Before I talk about my struggles with motherhood and postpartum depression I want to say that our daughter is nothing short of perfection. My mental health is not a reflection of my love for her- it’s a reflection of my mental health. It’s also not a result of a poor support system- our family and friends have been incredible. They have shopped for us, made us food, held M while we nap/shower/do a load of laundry. They have offered to come clean or just keep me company on the lonely days. Again, my mental health is because of me- my thoughts, my hormones, my chemicals.
It’s unfair that after battling through delivery mothers are given a scary, new, unpredictable baby. My delivery was not easy & it left me broken and hurt. On the way home from the hospital the “baby blues” hit with a vengeance. I’m not a doctor or expert; I’m just sharing my experience. PPD sucks and feels very lonely- I want to make it a little less lonely for someone else.
I’m breaking this up into two posts because it hit me in two parts in two different ways.
After being home for a day I realized that M’s nursing latch was not right and it was painfully tearing up my chest. Of course, now that the nurses were gone and I was all alone, things were suddenly bad. I powered through as best I could but at her first pediatrician appointment I asked about supplementing with formula.
Fortunately, M was getting enough food and her weight hadn’t dropped too low but our ped was very supportive and gave us samples so I could catch a break.
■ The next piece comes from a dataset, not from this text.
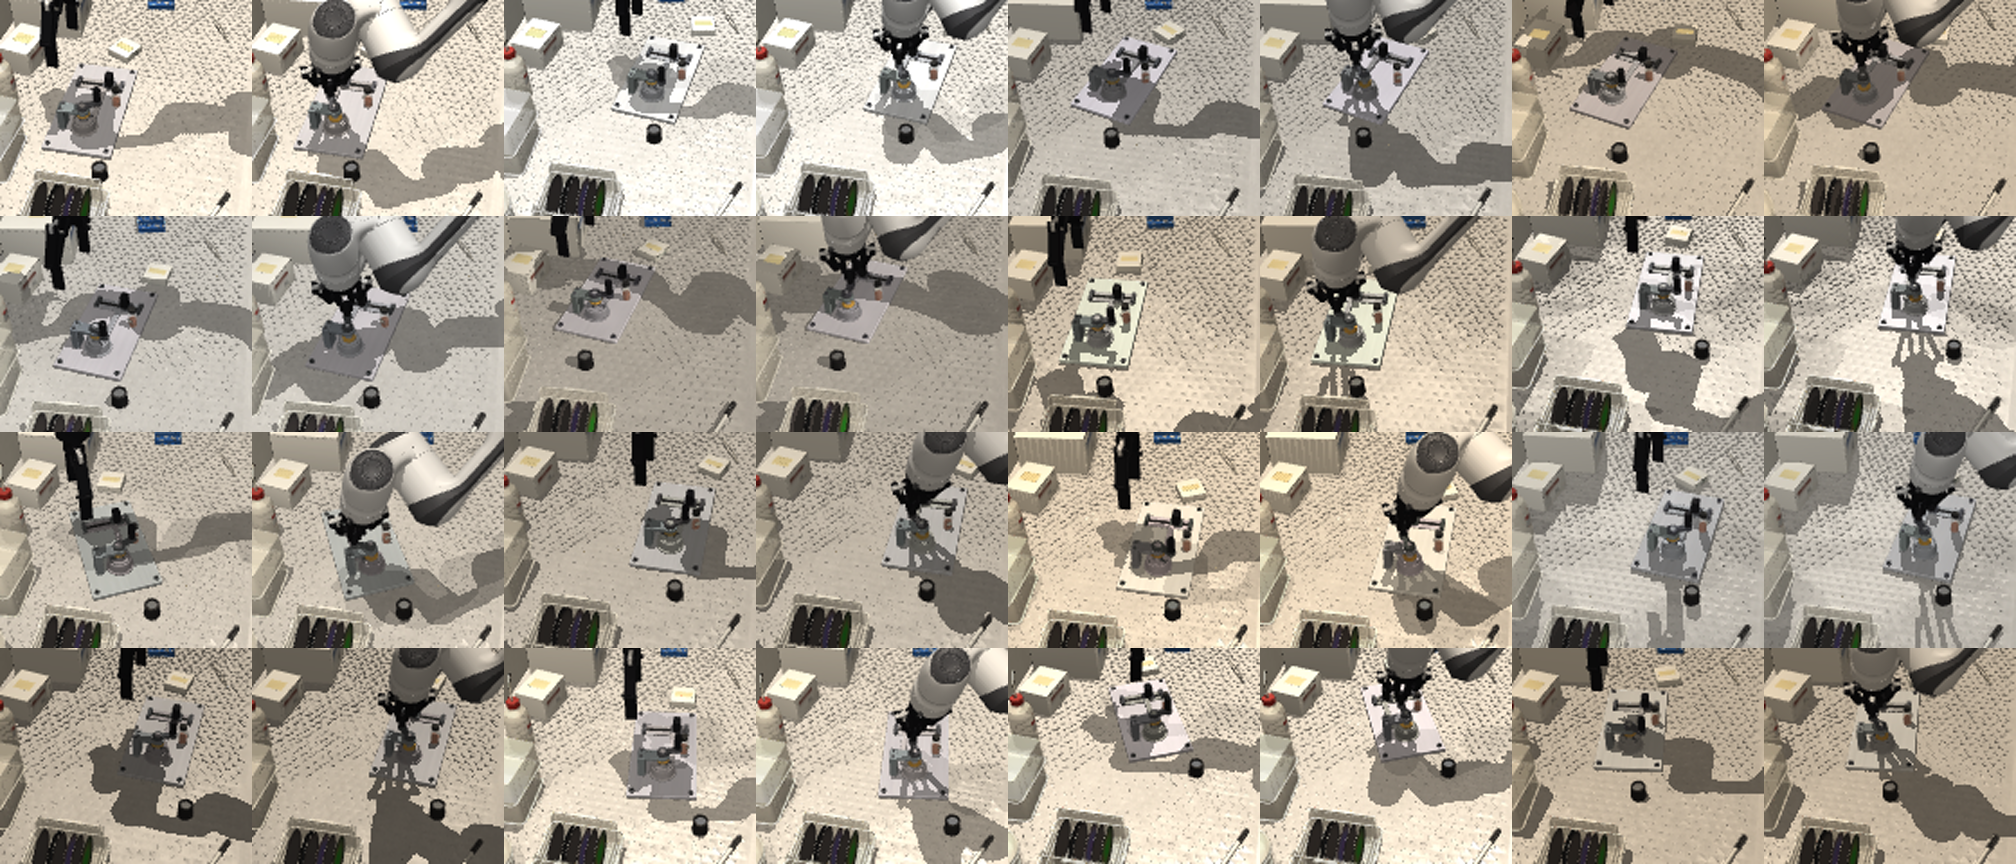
Once we were home I hesitated to give her a formula bottle. I hated that I was “giving up.” I cried and cried about how weak I felt to give in to the pain and not do this thing we women are “made” to do.
*Before she was born I swore that if breastfeeding didn’t work out I was not going to beat myself up over it. We would just make the necessary changes and move on. Well… hormones and guilt and exhaustion all come into play once baby arrives. Knowing when to make a change is tricky and frustrating.
I did eventually give her a few formula bottles. Then I’d switch back and nurse her the next time. I also pumped during the formula feedings and got a little milk for her. (I was also concerned that my milk hadn’t come in fully.) Every single feeding I felt defeated. When I gave her formula I felt like a failure as a mom and selfish for wanting to ease my own pain. When I attempted to nurse I felt nothing but fear and pain and anxiety… and a growing frustration for M. I cried constantly.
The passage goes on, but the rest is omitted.